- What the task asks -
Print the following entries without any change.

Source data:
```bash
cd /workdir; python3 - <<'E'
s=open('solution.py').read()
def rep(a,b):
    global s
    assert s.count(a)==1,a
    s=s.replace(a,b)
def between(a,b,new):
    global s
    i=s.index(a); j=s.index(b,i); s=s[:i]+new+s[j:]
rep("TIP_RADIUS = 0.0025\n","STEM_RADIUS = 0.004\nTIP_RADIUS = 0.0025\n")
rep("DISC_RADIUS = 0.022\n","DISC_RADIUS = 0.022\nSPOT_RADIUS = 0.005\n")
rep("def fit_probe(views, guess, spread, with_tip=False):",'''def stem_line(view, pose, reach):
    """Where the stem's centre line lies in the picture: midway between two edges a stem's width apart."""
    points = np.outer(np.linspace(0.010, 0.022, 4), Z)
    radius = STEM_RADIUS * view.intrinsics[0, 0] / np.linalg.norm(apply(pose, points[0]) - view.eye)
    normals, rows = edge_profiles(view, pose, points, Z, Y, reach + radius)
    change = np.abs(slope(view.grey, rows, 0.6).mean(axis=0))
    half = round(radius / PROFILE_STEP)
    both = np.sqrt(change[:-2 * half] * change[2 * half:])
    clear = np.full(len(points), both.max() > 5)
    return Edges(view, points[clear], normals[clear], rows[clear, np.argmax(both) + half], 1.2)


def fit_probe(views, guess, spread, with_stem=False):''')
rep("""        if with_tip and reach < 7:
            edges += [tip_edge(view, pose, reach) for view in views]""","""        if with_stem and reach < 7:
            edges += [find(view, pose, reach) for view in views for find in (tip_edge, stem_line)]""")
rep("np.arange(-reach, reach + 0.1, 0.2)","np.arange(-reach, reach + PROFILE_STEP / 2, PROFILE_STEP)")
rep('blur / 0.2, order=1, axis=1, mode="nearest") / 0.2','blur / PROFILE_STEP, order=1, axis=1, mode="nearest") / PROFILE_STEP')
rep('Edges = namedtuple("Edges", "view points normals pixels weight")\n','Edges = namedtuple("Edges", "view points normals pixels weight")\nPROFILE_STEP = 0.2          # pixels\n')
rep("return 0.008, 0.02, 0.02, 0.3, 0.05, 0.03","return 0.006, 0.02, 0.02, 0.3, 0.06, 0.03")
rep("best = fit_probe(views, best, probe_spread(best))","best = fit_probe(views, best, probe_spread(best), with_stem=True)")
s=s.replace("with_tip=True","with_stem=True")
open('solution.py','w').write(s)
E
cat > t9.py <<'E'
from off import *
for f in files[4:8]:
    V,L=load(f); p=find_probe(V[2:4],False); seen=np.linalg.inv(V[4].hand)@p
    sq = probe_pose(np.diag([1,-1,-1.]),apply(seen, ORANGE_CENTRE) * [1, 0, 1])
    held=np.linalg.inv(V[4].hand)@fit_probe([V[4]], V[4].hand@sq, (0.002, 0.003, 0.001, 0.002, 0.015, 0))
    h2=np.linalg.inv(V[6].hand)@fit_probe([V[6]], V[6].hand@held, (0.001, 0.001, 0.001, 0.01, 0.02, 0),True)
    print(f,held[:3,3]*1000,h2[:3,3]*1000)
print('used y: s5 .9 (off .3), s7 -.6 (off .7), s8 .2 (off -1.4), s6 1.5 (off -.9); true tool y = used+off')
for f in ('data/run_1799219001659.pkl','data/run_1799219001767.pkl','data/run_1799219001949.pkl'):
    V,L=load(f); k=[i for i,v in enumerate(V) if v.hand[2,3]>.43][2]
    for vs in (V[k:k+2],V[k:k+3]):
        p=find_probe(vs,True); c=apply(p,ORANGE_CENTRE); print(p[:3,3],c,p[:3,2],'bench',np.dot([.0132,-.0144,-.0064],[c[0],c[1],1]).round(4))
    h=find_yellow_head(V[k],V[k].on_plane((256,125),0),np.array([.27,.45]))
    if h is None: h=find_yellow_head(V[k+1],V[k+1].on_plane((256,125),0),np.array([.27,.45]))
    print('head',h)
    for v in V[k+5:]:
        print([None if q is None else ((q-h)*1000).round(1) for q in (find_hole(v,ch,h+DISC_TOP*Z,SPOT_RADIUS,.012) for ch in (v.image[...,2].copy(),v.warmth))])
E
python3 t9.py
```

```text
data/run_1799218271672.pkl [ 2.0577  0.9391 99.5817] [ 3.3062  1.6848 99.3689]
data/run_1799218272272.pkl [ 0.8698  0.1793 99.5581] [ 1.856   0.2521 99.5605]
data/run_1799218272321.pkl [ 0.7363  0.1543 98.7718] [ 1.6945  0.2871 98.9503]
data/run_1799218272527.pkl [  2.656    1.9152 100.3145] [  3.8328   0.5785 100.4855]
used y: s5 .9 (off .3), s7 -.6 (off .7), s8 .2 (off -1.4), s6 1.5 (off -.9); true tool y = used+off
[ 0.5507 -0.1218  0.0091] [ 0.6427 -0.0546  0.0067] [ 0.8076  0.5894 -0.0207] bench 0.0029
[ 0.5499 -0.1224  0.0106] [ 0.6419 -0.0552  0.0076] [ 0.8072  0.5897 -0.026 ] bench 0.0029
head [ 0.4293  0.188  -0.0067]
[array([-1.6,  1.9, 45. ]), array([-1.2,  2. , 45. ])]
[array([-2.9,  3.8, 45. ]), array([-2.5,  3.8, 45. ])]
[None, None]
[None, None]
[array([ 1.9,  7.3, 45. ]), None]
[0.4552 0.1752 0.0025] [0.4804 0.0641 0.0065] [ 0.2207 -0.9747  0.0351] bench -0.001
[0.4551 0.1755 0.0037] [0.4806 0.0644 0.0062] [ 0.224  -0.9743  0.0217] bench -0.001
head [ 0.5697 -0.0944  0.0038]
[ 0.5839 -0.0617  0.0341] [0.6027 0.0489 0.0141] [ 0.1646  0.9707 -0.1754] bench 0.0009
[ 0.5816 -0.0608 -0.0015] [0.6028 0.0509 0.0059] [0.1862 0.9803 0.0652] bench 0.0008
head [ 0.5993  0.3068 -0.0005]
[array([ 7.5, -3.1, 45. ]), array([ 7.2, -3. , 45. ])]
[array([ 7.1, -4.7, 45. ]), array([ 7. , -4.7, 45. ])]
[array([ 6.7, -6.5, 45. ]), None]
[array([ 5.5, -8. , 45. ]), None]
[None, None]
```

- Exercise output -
```bash
cd /workdir; python3 - <<'E'
s=open('solution.py').read()
def rep(a,b):
    global s
    assert s.count(a)==1,a
    s=s.replace(a,b)
def between(a,b,new):
    global s
    i=s.index(a); j=s.index(b,i); s=s[:i]+new+s[j:]
rep("TIP_RADIUS = 0.0025\n","STEM_RADIUS = 0.004\nTIP_RADIUS = 0.0025\n")
rep("DISC_RADIUS = 0.022\n","DISC_RADIUS = 0.022\nSPOT_RADIUS = 0.005\n")
rep("def fit_probe(views, guess, spread, with_tip=False):",'''def stem_line(view, pose, reach):
    """Where the stem's centre line lies in the picture: midway between two edges a stem's width apart."""
    points = np.outer(np.linspace(0.010, 0.022, 4), Z)
    radius = STEM_RADIUS * view.intrinsics[0, 0] / np.linalg.norm(apply(pose, points[0]) - view.eye)
    normals, rows = edge_profiles(view, pose, points, Z, Y, reach + radius)
    change = np.abs(slope(view.grey, rows, 0.6).mean(axis=0))
    half = round(radius / PROFILE_STEP)
    both = np.sqrt(change[:-2 * half] * change[2 * half:])
    clear = np.full(len(points), both.max() > 5)
    return Edges(view, points[clear], normals[clear], rows[clear, np.argmax(both) + half], 1.2)


def fit_probe(views, guess, spread, with_stem=False):''')
rep("""        if with_tip and reach < 7:
            edges += [tip_edge(view, pose, reach) for view in views]""","""        if with_stem and reach < 7:
            edges += [find(view, pose, reach) for view in views for find in (tip_edge, stem_line)]""")
rep("np.arange(-reach, reach + 0.1, 0.2)","np.arange(-reach, reach + PROFILE_STEP / 2, PROFILE_STEP)")
rep('blur / 0.2, order=1, axis=1, mode="nearest") / 0.2','blur / PROFILE_STEP, order=1, axis=1, mode="nearest") / PROFILE_STEP')
rep('Edges = namedtuple("Edges", "view points normals pixels weight")\n','Edges = namedtuple("Edges", "view points normals pixels weight")\nPROFILE_STEP = 0.2          # pixels\n')
rep("return 0.008, 0.02, 0.02, 0.3, 0.05, 0.03","return 0.006, 0.02, 0.02, 0.3, 0.06, 0.03")
rep("best = fit_probe(views, best, probe_spread(best))","best = fit_probe(views, best, probe_spread(best), with_stem=True)")
s=s.replace("with_tip=True","with_stem=True")
open('solution.py','w').write(s)
E
cat > t9.py <<'E'
from off import *
for f in files[4:8]:
    V,L=load(f); p=find_probe(V[2:4],False); seen=np.linalg.inv(V[4].hand)@p
    sq = probe_pose(np.diag([1,-1,-1.]),apply(seen, ORANGE_CENTRE) * [1, 0, 1])
    held=np.linalg.inv(V[4].hand)@fit_probe([V[4]], V[4].hand@sq, (0.002, 0.003, 0.001, 0.002, 0.015, 0))
    h2=np.linalg.inv(V[6].hand)@fit_probe([V[6]], V[6].hand@held, (0.001, 0.001, 0.001, 0.01, 0.02, 0),True)
    print(f,held[:3,3]*1000,h2[:3,3]*1000)
print('used y: s5 .9 (off .3), s7 -.6 (off .7), s8 .2 (off -1.4), s6 1.5 (off -.9); true tool y = used+off')
for f in ('data/run_1799219001659.pkl','data/run_1799219001767.pkl','data/run_1799219001949.pkl'):
    V,L=load(f); k=[i for i,v in enumerate(V) if v.hand[2,3]>.43][2]
    for vs in (V[k:k+2],V[k:k+3]):
        p=find_probe(vs,True); c=apply(p,ORANGE_CENTRE); print(p[:3,3],c,p[:3,2],'bench',np.dot([.0132,-.0144,-.0064],[c[0],c[1],1]).round(4))
    h=find_yellow_head(V[k],V[k].on_plane((256,125),0),np.array([.27,.45]))
    if h is None: h=find_yellow_head(V[k+1],V[k+1].on_plane((256,125),0),np.array([.27,.45]))
    print('head',h)
    for v in V[k+5:]:
        print([None if q is None else ((q-h)*1000).round(1) for q in (find_hole(v,ch,h+DISC_TOP*Z,SPOT_RADIUS,.012) for ch in (v.image[...,2].copy(),v.warmth))])
E
python3 t9.py
```

```text
data/run_1799218271672.pkl [ 2.0577  0.9391 99.5817] [ 3.3062  1.6848 99.3689]
data/run_1799218272272.pkl [ 0.8698  0.1793 99.5581] [ 1.856   0.2521 99.5605]
data/run_1799218272321.pkl [ 0.7363  0.1543 98.7718] [ 1.6945  0.2871 98.9503]
data/run_1799218272527.pkl [  2.656    1.9152 100.3145] [  3.8328   0.5785 100.4855]
used y: s5 .9 (off .3), s7 -.6 (off .7), s8 .2 (off -1.4), s6 1.5 (off -.9); true tool y = used+off
[ 0.5507 -0.1218  0.0091] [ 0.6427 -0.0546  0.0067] [ 0.8076  0.5894 -0.0207] bench 0.0029
[ 0.5499 -0.1224  0.0106] [ 0.6419 -0.0552  0.0076] [ 0.8072  0.5897 -0.026 ] bench 0.0029
head [ 0.4293  0.188  -0.0067]
[array([-1.6,  1.9, 45. ]), array([-1.2,  2. , 45. ])]
[array([-2.9,  3.8, 45. ]), array([-2.5,  3.8, 45. ])]
[None, None]
[None, None]
[array([ 1.9,  7.3, 45. ]), None]
[0.4552 0.1752 0.0025] [0.4804 0.0641 0.0065] [ 0.2207 -0.9747  0.0351] bench -0.001
[0.4551 0.1755 0.0037] [0.4806 0.0644 0.0062] [ 0.224  -0.9743  0.0217] bench -0.001
head [ 0.5697 -0.0944  0.0038]
[ 0.5839 -0.0617  0.0341] [0.6027 0.0489 0.0141] [ 0.1646  0.9707 -0.1754] bench 0.0009
[ 0.5816 -0.0608 -0.0015] [0.6028 0.0509 0.0059] [0.1862 0.9803 0.0652] bench 0.0008
head [ 0.5993  0.3068 -0.0005]
[array([ 7.5, -3.1, 45. ]), array([ 7.2, -3. , 45. ])]
[array([ 7.1, -4.7, 45. ]), array([ 7. , -4.7, 45. ])]
[array([ 6.7, -6.5, 45. ]), None]
[array([ 5.5, -8. , 45. ]), None]
[None, None]
```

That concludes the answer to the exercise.